A total of 60 faith leaders completed School of Ministry theological training, with their EWV experience serving as a foundation for that enrolment. They went on to apply for additional funding from local authorities, establishing saving groups within their congregations that gave members a structured way to save, borrow, and plan, reducing dependence on Sunday offerings and seasonal harvests alike.
The results have been tangible. Households now draw income from multiple sources. Community ties are stronger. And the linkages built through advocacy have opened doors to resources that were previously out of reach.
One of those doors opened for Pastor Asad Phiri of the Church of God Mission in Chongwe East, Rufunsa District. Pastor Asad leads a congregation of 105 members and is a father of six, three sons and three daughters.
After completing EWV training and two years of School of Ministry, Pastor Asad embraced the CVA advocacy process and successfully accessed external funding of approximately USD 5,000. He used it to invest in livestock rearing, a deliberate move away from the uncertainty of farming and offering-dependent church income.
With organisational capacity building training behind him, he opened a bank account, established proper record books, and grew his livestock business methodically. Today, his livestock and associated infrastructure are valued at about K200,000 ($10,500 United States Dollars), more than double his initial investment.

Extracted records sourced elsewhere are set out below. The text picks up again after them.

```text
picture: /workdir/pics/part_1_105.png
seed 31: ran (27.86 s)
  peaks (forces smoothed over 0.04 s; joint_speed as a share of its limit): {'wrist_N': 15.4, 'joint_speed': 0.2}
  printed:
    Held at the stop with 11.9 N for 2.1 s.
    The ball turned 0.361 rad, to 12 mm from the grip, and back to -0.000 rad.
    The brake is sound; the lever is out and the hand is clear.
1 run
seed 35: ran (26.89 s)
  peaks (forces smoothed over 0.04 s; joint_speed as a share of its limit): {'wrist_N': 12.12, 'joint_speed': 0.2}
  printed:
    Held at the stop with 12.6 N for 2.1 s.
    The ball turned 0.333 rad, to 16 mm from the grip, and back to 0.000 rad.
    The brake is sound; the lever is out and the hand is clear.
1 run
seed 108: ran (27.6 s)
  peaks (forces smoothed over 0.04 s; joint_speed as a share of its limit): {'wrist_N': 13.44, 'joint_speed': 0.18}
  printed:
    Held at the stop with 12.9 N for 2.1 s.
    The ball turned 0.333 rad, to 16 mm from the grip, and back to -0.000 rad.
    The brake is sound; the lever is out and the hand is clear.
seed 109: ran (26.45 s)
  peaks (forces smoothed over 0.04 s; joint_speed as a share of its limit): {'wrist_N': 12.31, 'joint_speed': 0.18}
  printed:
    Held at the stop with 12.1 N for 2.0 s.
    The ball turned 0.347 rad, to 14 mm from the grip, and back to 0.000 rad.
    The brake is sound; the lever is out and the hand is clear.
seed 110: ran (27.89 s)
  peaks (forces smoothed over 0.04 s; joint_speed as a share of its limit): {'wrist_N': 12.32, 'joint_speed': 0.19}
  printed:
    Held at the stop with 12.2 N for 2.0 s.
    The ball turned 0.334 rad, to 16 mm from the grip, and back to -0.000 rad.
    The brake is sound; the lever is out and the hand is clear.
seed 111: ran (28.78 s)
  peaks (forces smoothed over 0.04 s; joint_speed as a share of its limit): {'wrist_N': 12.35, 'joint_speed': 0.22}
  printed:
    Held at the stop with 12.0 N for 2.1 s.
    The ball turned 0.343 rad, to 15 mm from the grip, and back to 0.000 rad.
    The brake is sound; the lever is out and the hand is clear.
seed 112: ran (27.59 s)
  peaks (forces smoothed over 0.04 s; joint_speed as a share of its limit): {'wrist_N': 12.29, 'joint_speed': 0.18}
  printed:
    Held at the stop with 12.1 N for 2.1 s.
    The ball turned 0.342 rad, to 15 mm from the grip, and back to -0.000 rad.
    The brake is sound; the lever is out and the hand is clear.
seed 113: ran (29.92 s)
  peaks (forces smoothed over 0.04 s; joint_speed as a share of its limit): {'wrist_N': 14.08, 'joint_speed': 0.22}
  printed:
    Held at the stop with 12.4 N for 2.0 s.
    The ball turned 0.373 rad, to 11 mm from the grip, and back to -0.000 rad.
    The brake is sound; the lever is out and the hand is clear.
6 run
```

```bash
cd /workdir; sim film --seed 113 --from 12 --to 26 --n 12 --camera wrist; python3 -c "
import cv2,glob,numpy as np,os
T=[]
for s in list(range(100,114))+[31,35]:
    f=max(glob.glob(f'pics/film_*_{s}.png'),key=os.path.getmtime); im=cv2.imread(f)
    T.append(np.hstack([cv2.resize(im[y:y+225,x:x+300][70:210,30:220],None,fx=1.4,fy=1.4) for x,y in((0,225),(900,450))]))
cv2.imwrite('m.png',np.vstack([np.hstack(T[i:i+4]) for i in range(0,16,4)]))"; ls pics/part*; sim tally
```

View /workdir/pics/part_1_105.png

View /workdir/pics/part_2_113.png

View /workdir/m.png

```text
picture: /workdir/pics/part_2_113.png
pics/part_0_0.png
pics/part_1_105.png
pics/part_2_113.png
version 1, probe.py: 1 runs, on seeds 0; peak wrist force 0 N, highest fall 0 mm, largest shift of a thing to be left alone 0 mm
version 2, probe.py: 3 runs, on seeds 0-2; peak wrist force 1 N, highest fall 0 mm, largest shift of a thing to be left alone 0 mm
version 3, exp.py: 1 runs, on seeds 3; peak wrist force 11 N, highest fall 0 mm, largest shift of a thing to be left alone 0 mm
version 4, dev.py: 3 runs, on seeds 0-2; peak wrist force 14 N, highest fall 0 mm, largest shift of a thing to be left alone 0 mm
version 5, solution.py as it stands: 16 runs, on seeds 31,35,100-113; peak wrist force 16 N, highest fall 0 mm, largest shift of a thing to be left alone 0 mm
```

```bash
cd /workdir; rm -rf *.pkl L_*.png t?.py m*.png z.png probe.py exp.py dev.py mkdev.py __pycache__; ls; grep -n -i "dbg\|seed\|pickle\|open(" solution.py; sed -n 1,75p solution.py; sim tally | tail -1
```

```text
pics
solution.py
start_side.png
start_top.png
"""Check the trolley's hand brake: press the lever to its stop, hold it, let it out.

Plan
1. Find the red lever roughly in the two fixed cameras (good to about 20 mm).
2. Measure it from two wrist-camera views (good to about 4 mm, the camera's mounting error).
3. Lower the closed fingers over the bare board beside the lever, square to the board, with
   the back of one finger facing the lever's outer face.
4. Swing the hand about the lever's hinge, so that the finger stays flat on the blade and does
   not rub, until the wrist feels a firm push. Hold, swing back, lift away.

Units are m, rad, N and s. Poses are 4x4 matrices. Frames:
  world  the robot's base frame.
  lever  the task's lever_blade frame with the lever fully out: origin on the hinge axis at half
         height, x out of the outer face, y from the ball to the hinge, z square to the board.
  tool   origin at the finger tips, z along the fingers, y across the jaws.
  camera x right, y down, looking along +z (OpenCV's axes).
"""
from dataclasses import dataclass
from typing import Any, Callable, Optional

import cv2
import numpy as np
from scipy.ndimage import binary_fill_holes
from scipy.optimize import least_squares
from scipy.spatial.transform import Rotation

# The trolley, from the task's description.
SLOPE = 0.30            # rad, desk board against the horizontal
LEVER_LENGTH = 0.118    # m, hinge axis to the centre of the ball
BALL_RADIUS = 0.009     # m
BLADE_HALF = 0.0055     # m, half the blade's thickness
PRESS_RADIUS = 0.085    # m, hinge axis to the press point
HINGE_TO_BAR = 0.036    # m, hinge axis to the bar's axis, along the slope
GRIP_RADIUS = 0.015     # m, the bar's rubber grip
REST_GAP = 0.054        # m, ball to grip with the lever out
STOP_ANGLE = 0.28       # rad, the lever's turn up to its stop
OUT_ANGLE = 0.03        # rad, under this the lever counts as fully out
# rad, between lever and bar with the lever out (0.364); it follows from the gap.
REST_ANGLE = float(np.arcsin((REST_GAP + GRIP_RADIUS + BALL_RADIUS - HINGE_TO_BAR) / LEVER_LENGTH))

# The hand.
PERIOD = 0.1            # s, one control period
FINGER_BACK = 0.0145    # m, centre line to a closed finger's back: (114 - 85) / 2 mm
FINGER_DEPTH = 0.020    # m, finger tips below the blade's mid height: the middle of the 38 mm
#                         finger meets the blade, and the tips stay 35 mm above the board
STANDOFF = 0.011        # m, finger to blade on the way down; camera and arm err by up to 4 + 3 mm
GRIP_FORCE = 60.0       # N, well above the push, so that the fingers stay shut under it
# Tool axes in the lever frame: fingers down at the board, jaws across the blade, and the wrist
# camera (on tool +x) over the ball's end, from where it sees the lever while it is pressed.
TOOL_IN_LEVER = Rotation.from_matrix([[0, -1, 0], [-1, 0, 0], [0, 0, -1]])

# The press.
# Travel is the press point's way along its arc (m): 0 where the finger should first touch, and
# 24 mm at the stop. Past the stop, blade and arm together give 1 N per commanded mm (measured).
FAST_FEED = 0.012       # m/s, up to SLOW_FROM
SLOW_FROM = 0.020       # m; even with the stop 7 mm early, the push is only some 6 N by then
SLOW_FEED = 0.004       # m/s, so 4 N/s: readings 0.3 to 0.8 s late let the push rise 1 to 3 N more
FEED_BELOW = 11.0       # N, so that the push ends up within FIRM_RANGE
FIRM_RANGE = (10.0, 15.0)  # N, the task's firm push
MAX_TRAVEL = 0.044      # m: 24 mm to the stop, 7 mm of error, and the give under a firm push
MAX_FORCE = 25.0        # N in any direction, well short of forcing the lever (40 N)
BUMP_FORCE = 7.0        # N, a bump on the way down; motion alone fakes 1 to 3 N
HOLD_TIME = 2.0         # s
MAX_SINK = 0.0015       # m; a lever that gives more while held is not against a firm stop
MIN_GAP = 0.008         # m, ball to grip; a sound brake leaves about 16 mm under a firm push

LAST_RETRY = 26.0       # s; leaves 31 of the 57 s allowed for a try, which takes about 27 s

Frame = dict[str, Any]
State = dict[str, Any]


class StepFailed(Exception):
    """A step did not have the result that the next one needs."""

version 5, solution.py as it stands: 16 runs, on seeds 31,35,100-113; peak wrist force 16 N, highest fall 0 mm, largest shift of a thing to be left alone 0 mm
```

That growth has reached his family directly. His children are well-nourished and attending school. His household, once vulnerable to the drought's effects, now stands on firmer ground.
"Thank you, World Vision Zambia, for showing up for my community, my church, and my children when it really mattered," Pastor Asad says. "We survived the drought and are safe and secure, at the family, community, and church level. May God continue to bless World Vision Zambia and the friends of World Vision."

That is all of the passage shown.